Truman hosted the Democratic National Committee’s research division at the White House, which officially ended its work on October 1. There was no more money to pay the team. Truman wanted to thank these dozen or so individuals personally. At roughly nine o’clock on a warm autumn night in the White House Rose Garden, Truman went from one campaign worker to the next to shake each hand personally.
“On election day,” he said over and over, “we’ll all celebrate together.”
Dr. Johannes Hoeber, who had served as number two under Bill Batt in the division, remembered the moment the president shook his hand, and the confidence Truman displayed in his expression. Truman, Hoeber realized, truly believed he was going to win. “I remember catching the expression on Mrs. Truman’s face at that moment, which was quite clear, that she herself didn’t think this would happen,” Hoeber recalled. “And on Margaret’s face there was the same thing.” But Truman seemed utterly sure. “There was no doubt in the President’s mind,” Hoeber recalled. “This is a memory which will stay with me always.”
* * *
On Sunday, October 3, Truman met with campaign officials to discuss strategy. “What was most urgently needed, I felt, was a totally new approach,” Truman later wrote in his memoirs. “We were pretty desperate,” added Jonathan Daniels, Truman’s first press secretary, who was at the White House that day. “We wanted something that would be a dramatic gesture of the President’s effort for peace and security in the world.”
Truman had the idea of sending an emissary to meet with Joseph Stalin in person, in a grand gesture of peace. Something had to be done to iron out the differences between the United States and the USSR, before it was too late, and a diplomatic effort would generate positive publicity, Trum
an believed. Back in 1945, he had tried a similar approach with Harry Hopkins, who had been one of Roosevelt’s most trusted advisers before FDR had died. Hopkins had spent a week with Stalin in the Kremlin; Truman had asked Hopkins “to use diplomatic language or a baseball bat.” The results had been good, and the American people were pleased. Truman thought now was the time to try again.

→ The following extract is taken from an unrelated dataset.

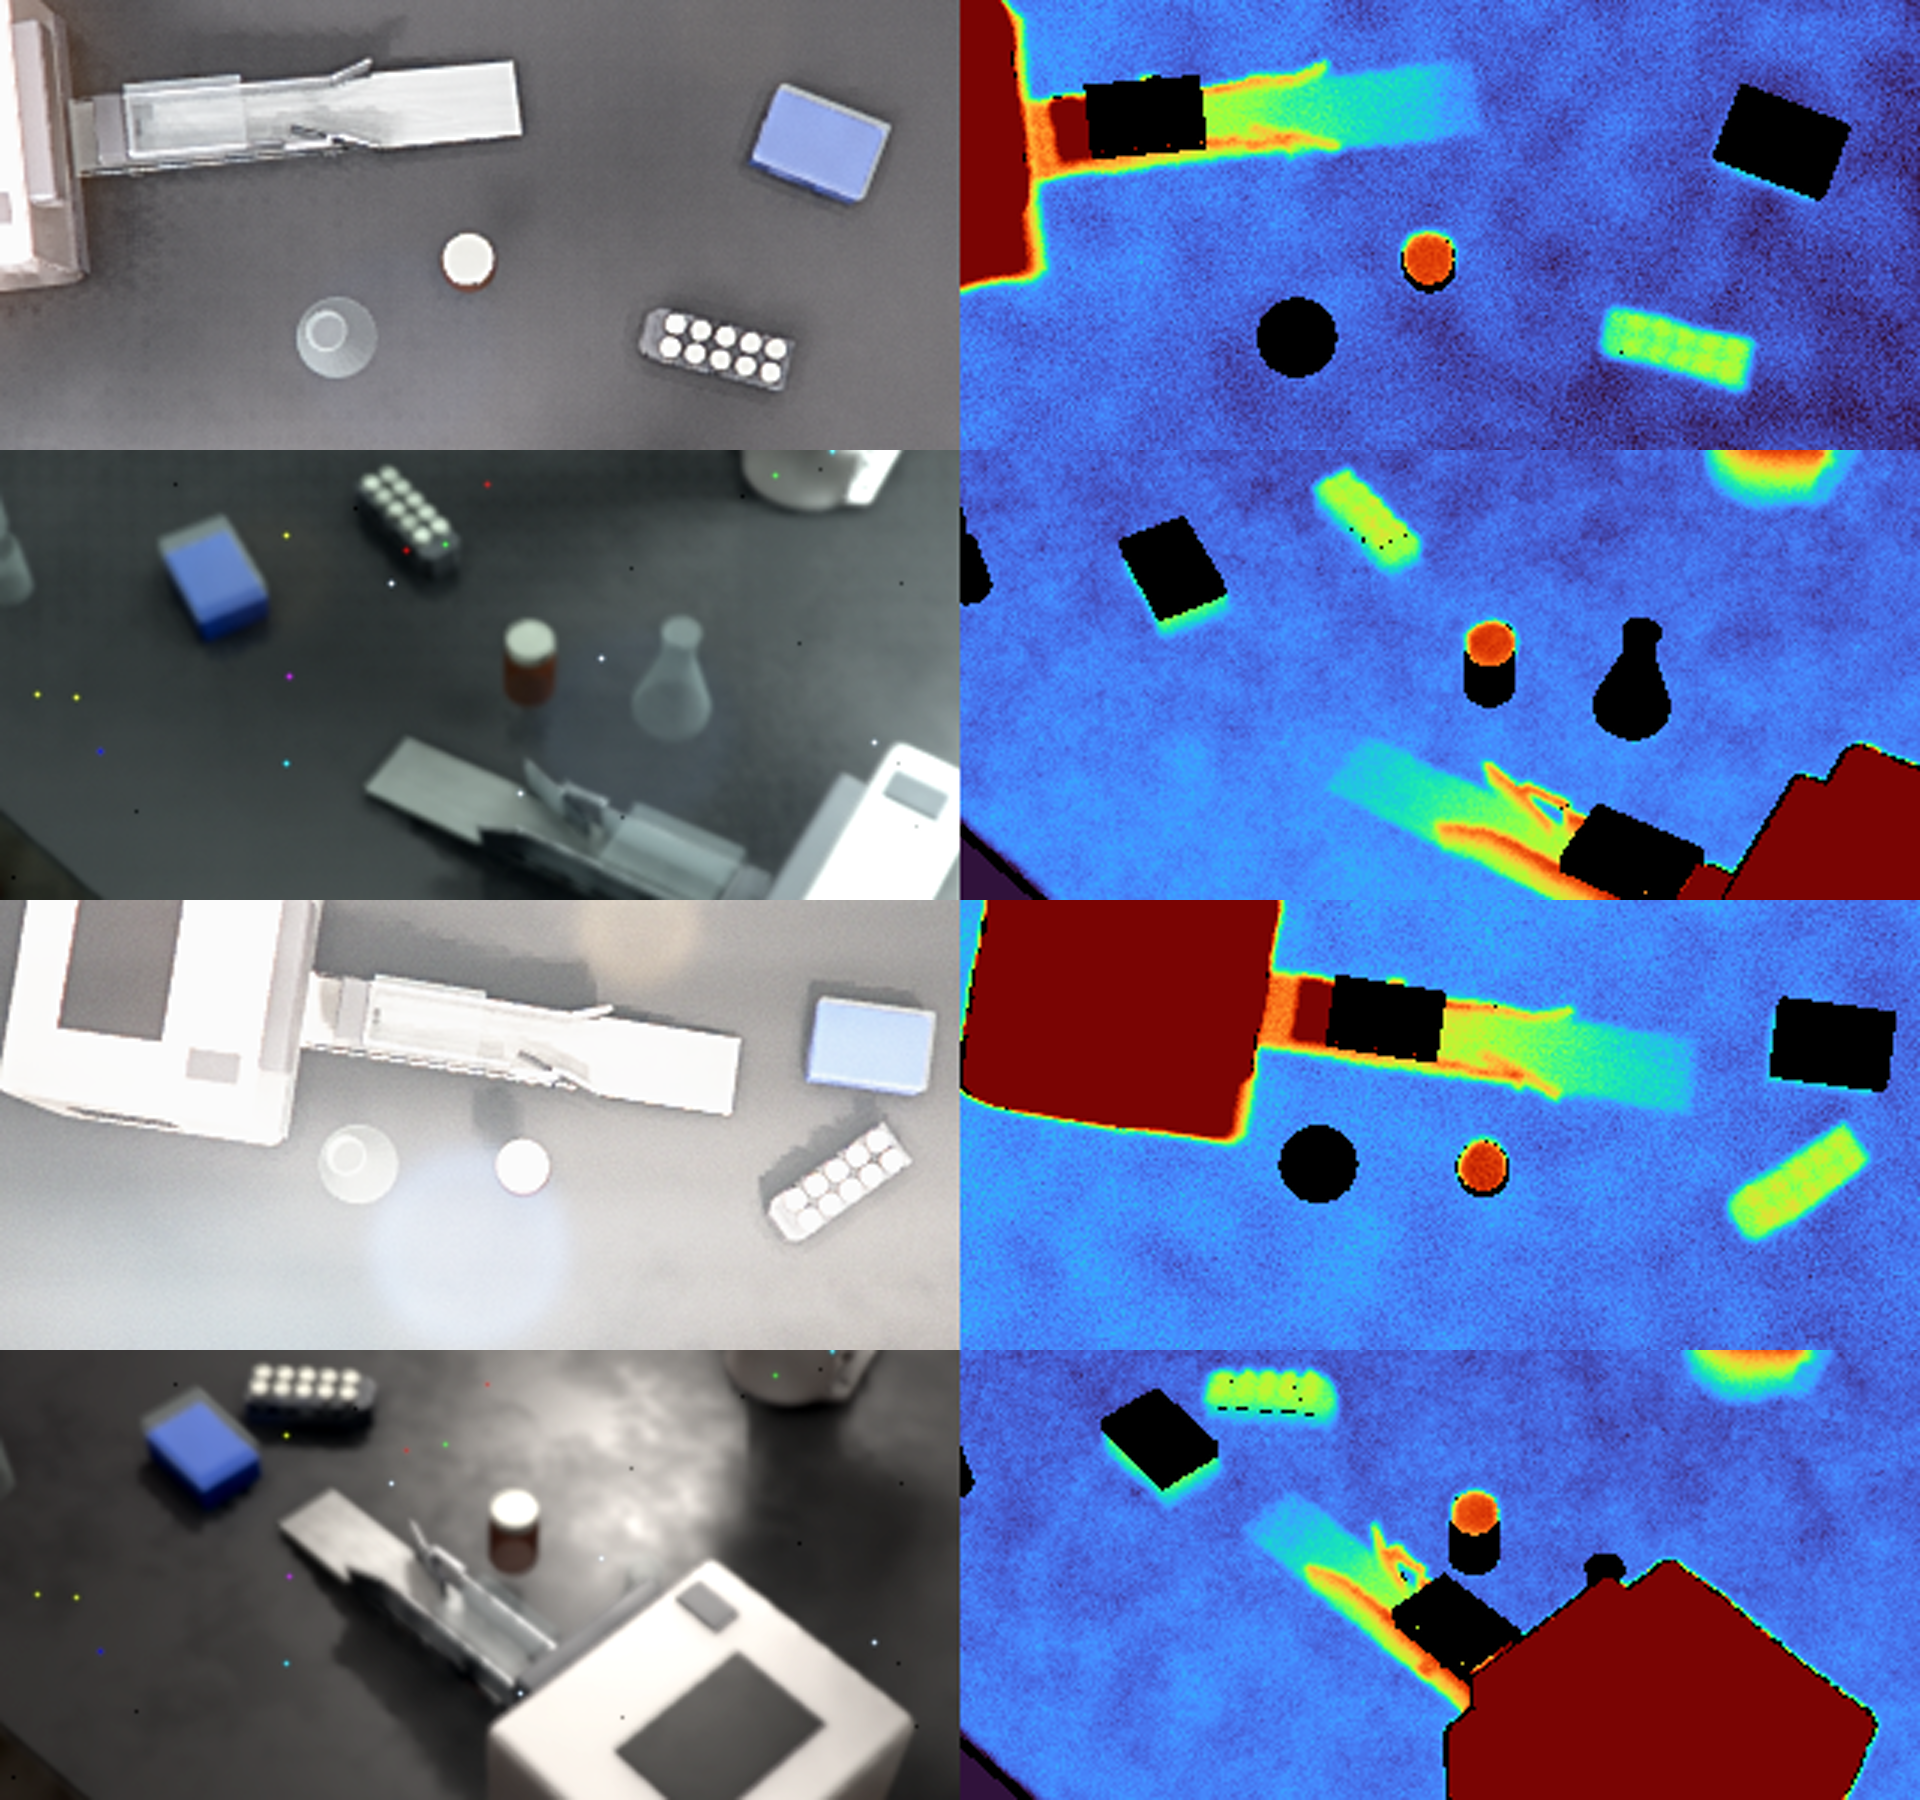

Hopkins, however, had since died of cancer. In a meeting with Truman’s advisers, the president suggested sending the chief justice of the Supreme Court, Fred Vinson, to Moscow. Clark Clifford and his assistant George Elsey argued against the idea but Truman could not be swayed. He telephoned Vinson and asked him to come to the White House immediately. When Vinson arrived at the Oval Office, he had no idea why he had been summoned.
“I outlined to him what I had in mind,” Truman later wrote. The president wanted the chief justice to go to Moscow on a special mission in an attempt to negotiate an end to the Cold War. “I asked Vinson to point out to Stalin that the folly and tragedy of another war would amount to an act of national suicide and that no sane leader of any major power could ever again even contemplate war except in defense. Surely the next war—an atomic war—could have no victors, and the total annihilation of vast areas was unthinkable.” The president wanted “to go to any practical lengths to insure the future survival of the world,” as he put it. The political reality—that Truman thought such a mission would be good for his campaign—was likely left unsaid.
Vinson sat listening quietly to the president’s pitch. He had a face that registered little emotion, somber eyes unmoved under a pair of bushy gray eyebrows. The Kentucky-born justice was a towering figure and highly trusted by the president; Vinson had served as secretary of the Treasury before Truman had appointed him chief justice of the Supreme Court, and he had a calm, agreeable disposition. If anyone could talk sense into Stalin, Truman figured, Vinson would be a good choice.